There's another brand of nonsense shows which display that category of people I like to call “Possessed-of-just-enough-animal-intelligence-to-eat-shit-and-fuck”. This category cuts across all racial and ethnic lines and proves that Darwin just might have been right.

The Jerry Springer Show and The Maury Povich Show will introduce you to a class of human being that ranks somewhere between slime mold and that brown ring you find around the toilet when you don’t clean it regularly. These shows are a cornucopia of the decidedly lascivious underbelly of American Life – transvestites, lesbians, S&M aficionados, Rednecks, Trailer Trash, Welfare Mothers, the professional deadbeats, in short, the reason why most people should have to take a basic IQ test before they’re allowed to breed.

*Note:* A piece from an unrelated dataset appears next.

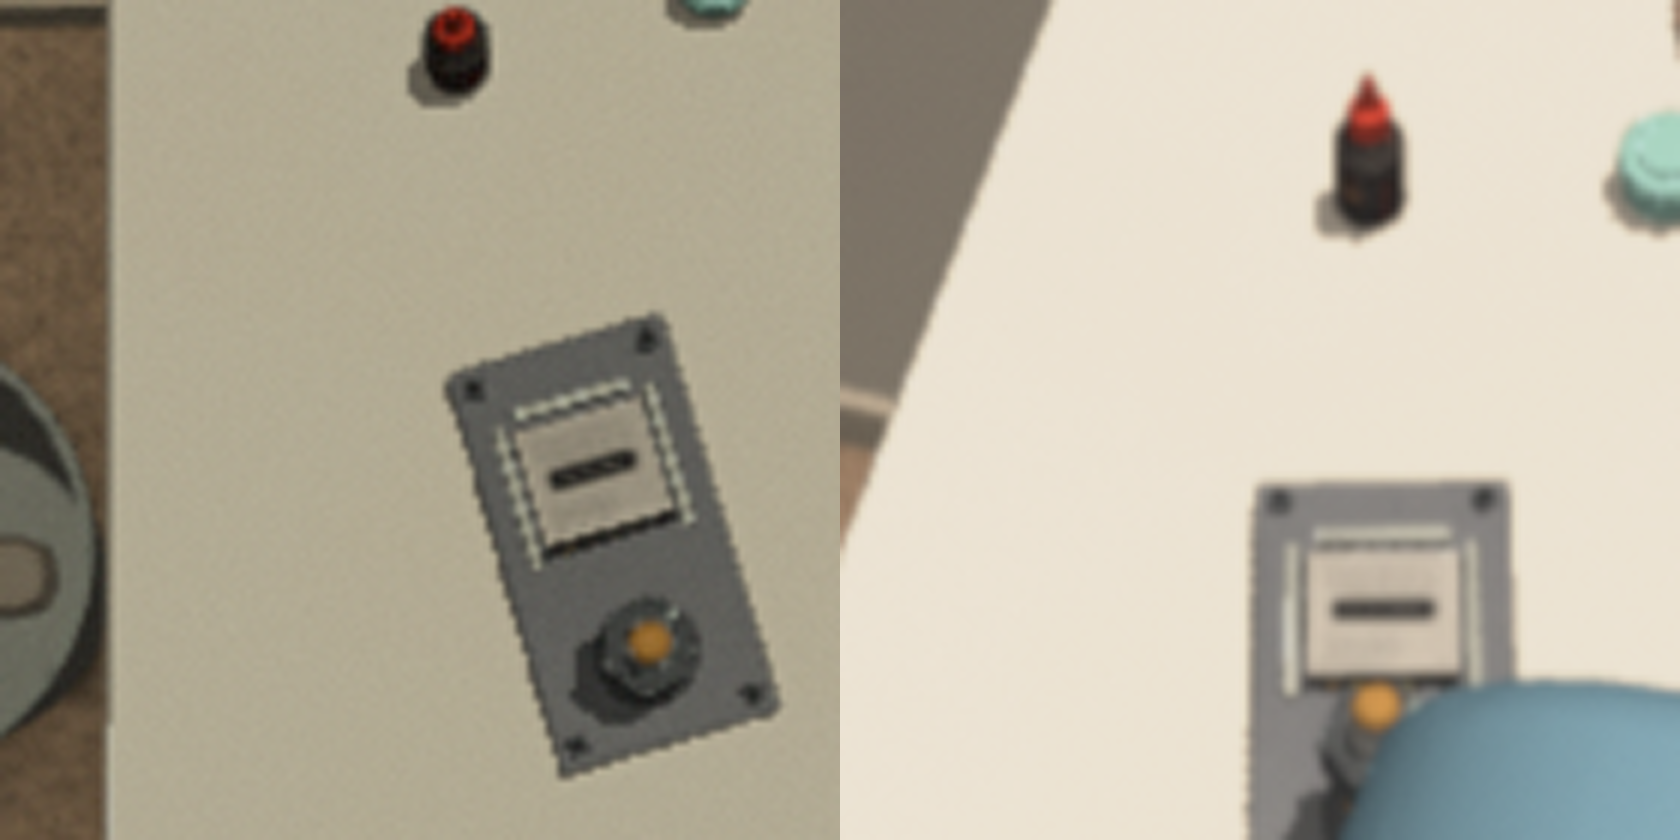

Springer’s show is so infamous, I should think, that its standard fare barely bears repeating. The truly interesting, and disgusting, sideshow takes place on Povich’s show, which is a wall-to-wall fourth-rate melodrama of paternity disputes, cheating baby daddies/mommas, polygraph tests and pap psychology. Recently, here in New York state our politicians have been debating the question of requiring all convicted felons to submit a DNA sample to a state database for use by the various police departments. They shouldn’t bother: Povich has done so many paternity tests (Is He or Isn’t He the Father -- it’s virtually the entire show) they should just ask him if they can use his.

It would certainly be a much cheaper option, and save the taxpayers a shitload of money.

Our rhetorical extraterrestrial would probably despair of finding anything worthwhile about this planet, if television was his only guide.

Watching this disgusting parade  which masquerades as entertainment makes me despair, too.